SharpLink’s position as the number-two public Ethereum holder is noteworthy because this category barely existed a couple of years ago. Bitmine Immersion Technologies, the leader in this space, holds over 5.7 million ETH. SharpLink’s nearly 888,000 ETH treasury held approximately 521,939 ETH as of August 2025. By May 2026, that had grown to roughly 872,984 ETH. Now it’s at 887,673 ETH. The company has added over 365,000 ETH to its balance sheet in less than a year.

That 499 ETH weekly staking reward represents roughly a 0.056% weekly return, or about 2.9% annualized if the rate holds steady. Those staking rewards get added to the total, which then generates more rewards the following week.

What this means for investors

For anyone watching SBET as a proxy for Ethereum exposure, the key metric isn’t just total ETH held. It’s ETH per share. At-the-market offerings dilute the share count, while ETH purchases and staking rewards increase the numerator.

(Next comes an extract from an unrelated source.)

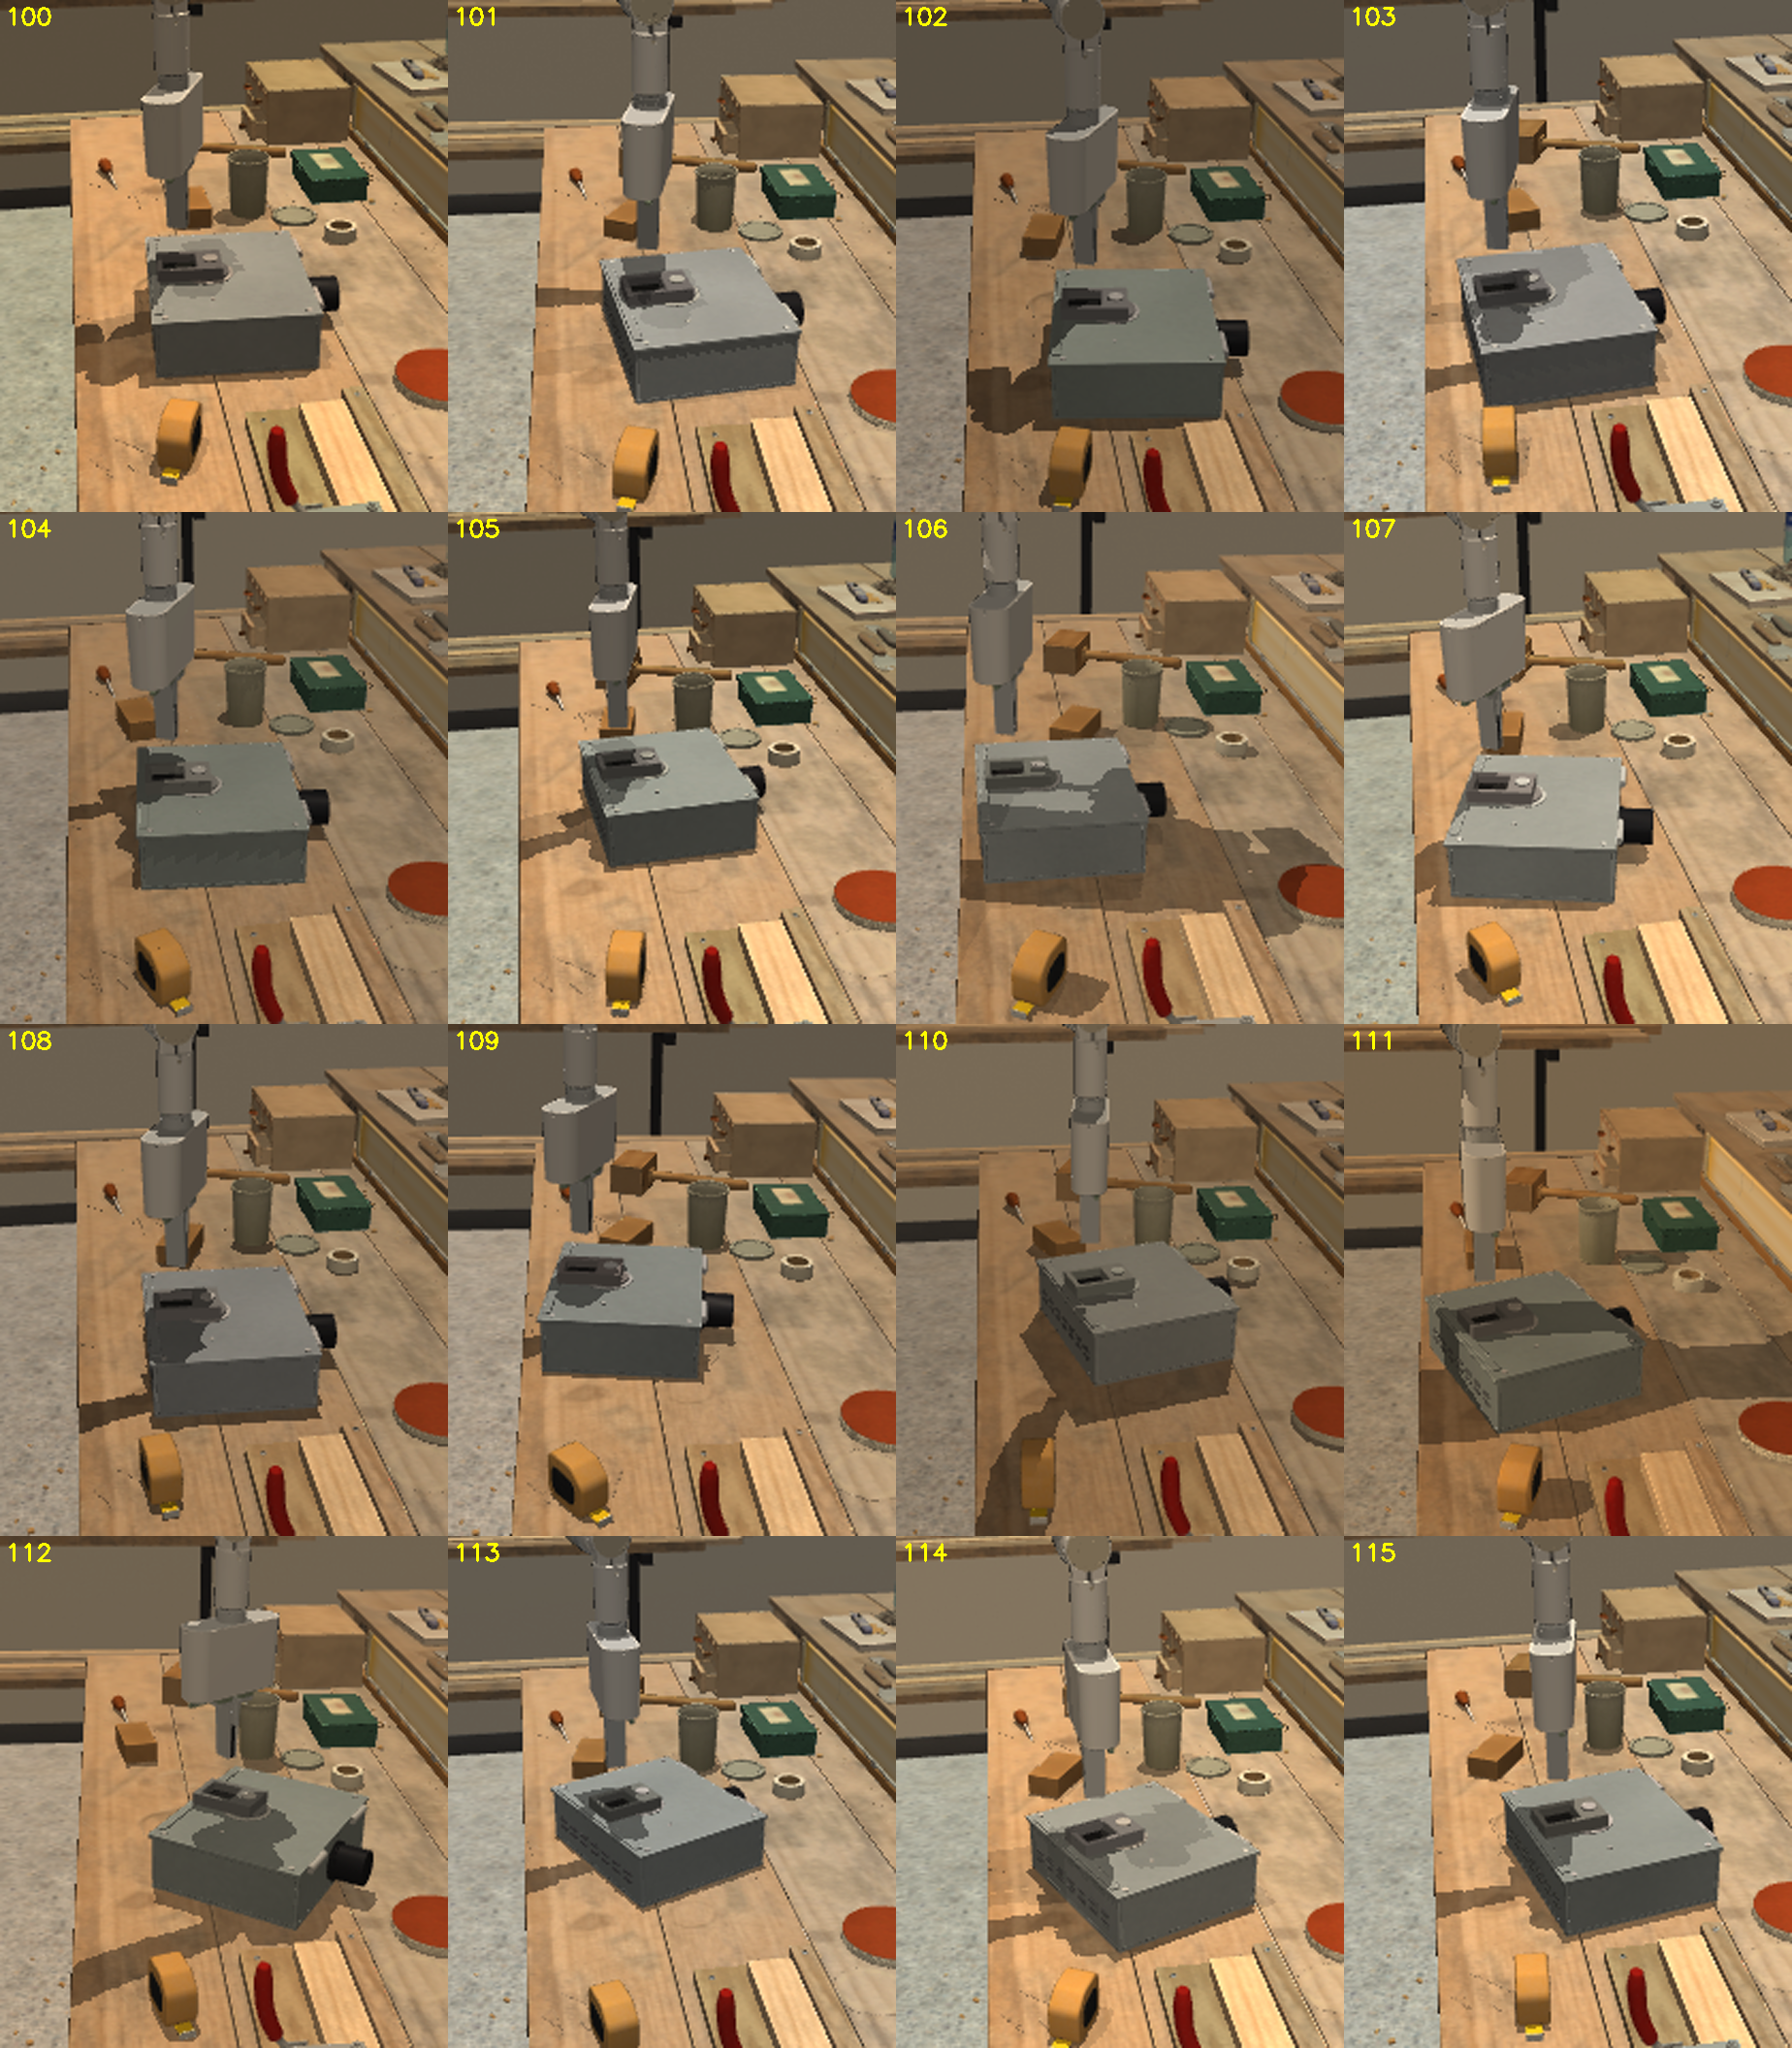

The interplay between those two forces determines whether shareholders are actually gaining or losing ETH exposure over time.

SharpLink’s dashboard transparency is designed to address exactly this concern, giving investors real-time visibility into whether the company is creating or destroying value on a per-share basis.

The recent purchases at $1,611 suggest management sees current prices as attractive. Buying ETH at roughly 55% below the portfolio’s average cost of $3,586 also means the overall position was significantly underwater at the time of purchase.